Step Down Limits Loaned Car

leonard

Expert
I am an agent, but not P&C. Just saw that Shelter in Missouri has added "step Down Limits" on car insurance, if you loan your car to anyone. The limit drops down to to the state mandatory coverage.

Agent says Shelter pays up to state minimum requirements, then the overage is a claim against the insurance of the person u loaned it to. I asked agent if that person had mistakenly allowed their coverage to lapse, or if they only had state minimum coverage, once that is exhausted, does it come back to Shelter to pay more. They said even if u bought a million dollar policy, that the max that Shelter would pay is the state minimum.

Farm Bureau has something similar to this.

This opens the policyholder up to a lawsuit, when thy think they have bought sufficient coverage. Is this just in Missouri? Just these two companies?

This is why people hate insurance. Finding out the fine print when it is too late.
 
There are exceptions and lawyers will always go for money anywhere, but why would the car owner be liable for what someone else did?

Yes, there are exceptions, such as I lent my car with known faulty brakes, but that isn't the norm. This is a way for people to be responsible for themselves. Why should you benefit if you let your own policy lapse but still want to drive?

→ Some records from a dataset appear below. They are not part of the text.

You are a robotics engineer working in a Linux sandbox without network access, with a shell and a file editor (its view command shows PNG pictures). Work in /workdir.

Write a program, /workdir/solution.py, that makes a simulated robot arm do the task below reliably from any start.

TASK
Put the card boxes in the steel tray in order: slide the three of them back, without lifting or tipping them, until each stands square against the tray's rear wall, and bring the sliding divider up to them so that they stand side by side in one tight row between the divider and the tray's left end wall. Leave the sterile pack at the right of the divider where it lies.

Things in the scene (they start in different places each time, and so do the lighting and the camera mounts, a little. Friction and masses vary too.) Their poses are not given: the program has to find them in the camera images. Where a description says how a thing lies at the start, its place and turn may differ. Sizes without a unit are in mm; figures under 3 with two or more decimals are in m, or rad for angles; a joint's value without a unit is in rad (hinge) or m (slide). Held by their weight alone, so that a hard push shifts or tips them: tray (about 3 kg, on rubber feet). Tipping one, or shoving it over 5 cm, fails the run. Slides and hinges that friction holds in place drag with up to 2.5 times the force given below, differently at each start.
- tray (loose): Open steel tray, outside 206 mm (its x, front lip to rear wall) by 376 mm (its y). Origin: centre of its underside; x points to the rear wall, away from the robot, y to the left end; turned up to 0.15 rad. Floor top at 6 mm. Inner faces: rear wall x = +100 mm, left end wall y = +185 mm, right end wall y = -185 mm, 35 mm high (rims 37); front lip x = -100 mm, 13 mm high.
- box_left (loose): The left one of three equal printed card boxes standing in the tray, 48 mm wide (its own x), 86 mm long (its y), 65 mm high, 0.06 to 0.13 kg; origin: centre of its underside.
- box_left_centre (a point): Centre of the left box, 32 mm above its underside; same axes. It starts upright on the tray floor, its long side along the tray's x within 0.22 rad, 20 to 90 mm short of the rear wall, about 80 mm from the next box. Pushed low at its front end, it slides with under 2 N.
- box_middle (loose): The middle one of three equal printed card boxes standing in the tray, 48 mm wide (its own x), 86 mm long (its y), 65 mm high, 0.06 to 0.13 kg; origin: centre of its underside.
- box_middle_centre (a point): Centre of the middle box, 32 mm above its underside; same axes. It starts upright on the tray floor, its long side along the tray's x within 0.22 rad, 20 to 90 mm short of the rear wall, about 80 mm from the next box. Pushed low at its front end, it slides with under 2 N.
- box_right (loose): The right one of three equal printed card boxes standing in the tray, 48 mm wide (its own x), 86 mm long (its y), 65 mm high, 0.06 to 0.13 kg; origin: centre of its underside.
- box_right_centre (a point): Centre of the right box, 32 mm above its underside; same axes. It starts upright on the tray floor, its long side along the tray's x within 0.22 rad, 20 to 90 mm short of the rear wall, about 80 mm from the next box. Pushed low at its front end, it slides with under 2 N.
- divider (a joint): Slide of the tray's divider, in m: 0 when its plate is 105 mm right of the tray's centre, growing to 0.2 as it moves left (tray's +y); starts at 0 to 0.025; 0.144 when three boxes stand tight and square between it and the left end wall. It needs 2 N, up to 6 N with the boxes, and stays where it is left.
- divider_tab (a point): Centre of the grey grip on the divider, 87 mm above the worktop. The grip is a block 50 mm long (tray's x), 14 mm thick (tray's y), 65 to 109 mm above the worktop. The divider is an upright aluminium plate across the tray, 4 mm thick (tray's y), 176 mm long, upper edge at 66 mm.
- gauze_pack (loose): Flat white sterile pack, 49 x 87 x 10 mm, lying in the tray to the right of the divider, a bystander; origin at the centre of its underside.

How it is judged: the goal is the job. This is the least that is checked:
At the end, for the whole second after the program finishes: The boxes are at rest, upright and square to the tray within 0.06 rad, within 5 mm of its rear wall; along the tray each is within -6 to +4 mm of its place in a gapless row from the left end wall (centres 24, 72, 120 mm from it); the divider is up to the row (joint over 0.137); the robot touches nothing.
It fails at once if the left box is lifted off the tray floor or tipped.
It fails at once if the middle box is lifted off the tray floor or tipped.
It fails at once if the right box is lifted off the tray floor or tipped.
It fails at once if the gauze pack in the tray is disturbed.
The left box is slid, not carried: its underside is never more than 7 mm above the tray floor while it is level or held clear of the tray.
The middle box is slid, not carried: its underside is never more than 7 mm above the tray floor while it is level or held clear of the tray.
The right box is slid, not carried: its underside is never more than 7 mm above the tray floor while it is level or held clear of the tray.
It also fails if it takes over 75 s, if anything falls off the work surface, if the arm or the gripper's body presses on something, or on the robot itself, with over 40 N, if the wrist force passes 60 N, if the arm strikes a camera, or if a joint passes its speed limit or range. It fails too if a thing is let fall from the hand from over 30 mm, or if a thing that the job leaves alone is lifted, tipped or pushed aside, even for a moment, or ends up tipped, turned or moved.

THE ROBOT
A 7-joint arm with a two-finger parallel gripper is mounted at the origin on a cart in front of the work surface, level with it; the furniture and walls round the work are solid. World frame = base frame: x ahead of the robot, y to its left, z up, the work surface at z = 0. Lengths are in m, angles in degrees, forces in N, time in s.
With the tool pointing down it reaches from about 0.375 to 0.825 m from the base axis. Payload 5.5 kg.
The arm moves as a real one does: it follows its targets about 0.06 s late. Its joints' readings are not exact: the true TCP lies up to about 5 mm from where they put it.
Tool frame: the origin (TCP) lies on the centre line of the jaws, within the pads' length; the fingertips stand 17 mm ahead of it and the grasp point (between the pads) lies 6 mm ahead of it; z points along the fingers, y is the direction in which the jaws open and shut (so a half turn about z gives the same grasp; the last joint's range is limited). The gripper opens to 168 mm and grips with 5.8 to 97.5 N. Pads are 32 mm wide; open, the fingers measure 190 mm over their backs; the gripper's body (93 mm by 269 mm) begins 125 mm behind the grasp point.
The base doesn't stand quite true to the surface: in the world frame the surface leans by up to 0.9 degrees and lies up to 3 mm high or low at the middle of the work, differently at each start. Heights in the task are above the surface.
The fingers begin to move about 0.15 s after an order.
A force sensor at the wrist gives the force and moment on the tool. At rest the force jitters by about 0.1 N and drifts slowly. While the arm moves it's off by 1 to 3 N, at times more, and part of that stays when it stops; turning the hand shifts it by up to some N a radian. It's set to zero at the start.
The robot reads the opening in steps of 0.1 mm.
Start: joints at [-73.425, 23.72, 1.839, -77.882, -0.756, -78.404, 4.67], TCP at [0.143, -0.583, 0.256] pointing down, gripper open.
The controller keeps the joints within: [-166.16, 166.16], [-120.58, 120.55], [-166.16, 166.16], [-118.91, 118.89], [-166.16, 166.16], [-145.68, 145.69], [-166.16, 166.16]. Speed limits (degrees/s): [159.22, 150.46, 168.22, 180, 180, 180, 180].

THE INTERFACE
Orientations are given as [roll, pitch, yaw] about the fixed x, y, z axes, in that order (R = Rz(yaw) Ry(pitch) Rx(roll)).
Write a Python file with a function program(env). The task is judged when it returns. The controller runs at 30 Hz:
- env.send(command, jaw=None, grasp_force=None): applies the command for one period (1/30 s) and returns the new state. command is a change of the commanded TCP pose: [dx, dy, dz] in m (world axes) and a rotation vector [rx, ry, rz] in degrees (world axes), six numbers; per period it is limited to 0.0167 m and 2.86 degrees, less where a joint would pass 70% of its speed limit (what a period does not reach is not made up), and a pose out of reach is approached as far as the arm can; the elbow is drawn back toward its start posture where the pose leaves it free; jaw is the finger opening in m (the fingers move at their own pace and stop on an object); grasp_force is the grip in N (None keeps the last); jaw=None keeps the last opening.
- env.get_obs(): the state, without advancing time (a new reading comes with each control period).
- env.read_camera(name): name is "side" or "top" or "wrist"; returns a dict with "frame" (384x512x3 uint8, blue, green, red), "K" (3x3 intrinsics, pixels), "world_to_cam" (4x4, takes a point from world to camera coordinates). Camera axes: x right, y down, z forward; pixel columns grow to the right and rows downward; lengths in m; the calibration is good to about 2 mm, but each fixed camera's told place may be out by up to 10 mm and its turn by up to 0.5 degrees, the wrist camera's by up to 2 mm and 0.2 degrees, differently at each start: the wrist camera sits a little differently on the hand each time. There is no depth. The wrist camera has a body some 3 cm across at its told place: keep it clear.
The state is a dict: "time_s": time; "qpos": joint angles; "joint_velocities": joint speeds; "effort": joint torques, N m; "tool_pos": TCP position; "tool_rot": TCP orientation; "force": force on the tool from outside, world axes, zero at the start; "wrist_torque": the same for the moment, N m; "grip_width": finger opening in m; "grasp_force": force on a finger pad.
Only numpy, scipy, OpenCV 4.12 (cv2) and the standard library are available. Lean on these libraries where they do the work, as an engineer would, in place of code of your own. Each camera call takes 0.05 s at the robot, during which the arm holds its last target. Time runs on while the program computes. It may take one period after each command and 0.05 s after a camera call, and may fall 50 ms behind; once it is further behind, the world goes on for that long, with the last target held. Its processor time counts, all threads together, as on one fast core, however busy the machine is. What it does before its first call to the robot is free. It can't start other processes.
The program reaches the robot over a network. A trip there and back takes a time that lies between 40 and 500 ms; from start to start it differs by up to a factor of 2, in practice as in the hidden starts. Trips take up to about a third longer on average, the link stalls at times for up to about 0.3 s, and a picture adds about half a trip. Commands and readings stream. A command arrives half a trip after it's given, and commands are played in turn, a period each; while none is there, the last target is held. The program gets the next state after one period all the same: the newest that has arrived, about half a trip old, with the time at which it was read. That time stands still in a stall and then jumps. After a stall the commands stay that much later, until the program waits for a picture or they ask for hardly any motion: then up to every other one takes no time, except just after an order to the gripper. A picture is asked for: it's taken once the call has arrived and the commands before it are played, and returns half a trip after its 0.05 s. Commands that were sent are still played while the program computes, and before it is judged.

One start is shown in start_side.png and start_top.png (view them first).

Several carriers have drop down limits in many states. The part I agree with you on is they do bury this in the fine print and even then, make it hard for most people to know about.

Dan
 
I have heard for years that insurance is on the car, not the person.

Also, have you seem that in a lawsuit, that everyone even remotely connected gets listed in the lawsuit. They want someone with deep pockets to go after. Consider the pharmacist Robert Courtney that diluted liquid cancer drugs to make a lot of money. He is in prison for many years, and the drug manufacturers were ordered by the courts to pay Millions of dollars.
 
Insurance is first on the car, then the driver.

The Robert Courtney case is a bit different, the manufacturer noticed a discrepancy, investigated it, concluded that everything was okay. This is the equivalent in my statement of knowing the brakes are bad and not mentioning it.

Yes, lawyers cast a wide net in looking for deep pockets. Doesn't mean the net catches much. It is a hassle though, but remember, the policy owner has the insurance attorneys on his side, at least up to policy limits.

Drop down limits are never ideal, but, I don't think they are the end of the world either.

Dan
 
it is a shame that this forum is so inactive that only you and i are in this thread. Interesting that it shows me as new, even though i have been a member for quite a few years and have posted previously
 
There are exceptions and lawyers will always go for money anywhere, but why would the car owner be liable for what someone else did?

I'm certainly no attorney, but this would worry me. If I lend out my car to someone and he runs over a small child, I would think I could and would be sued by the family of the child.

If my policy reverts to minimum limits, it makes it essentially worthless. I would assume the company would pay the $25,000 and be done with it. Maybe I'm wrong?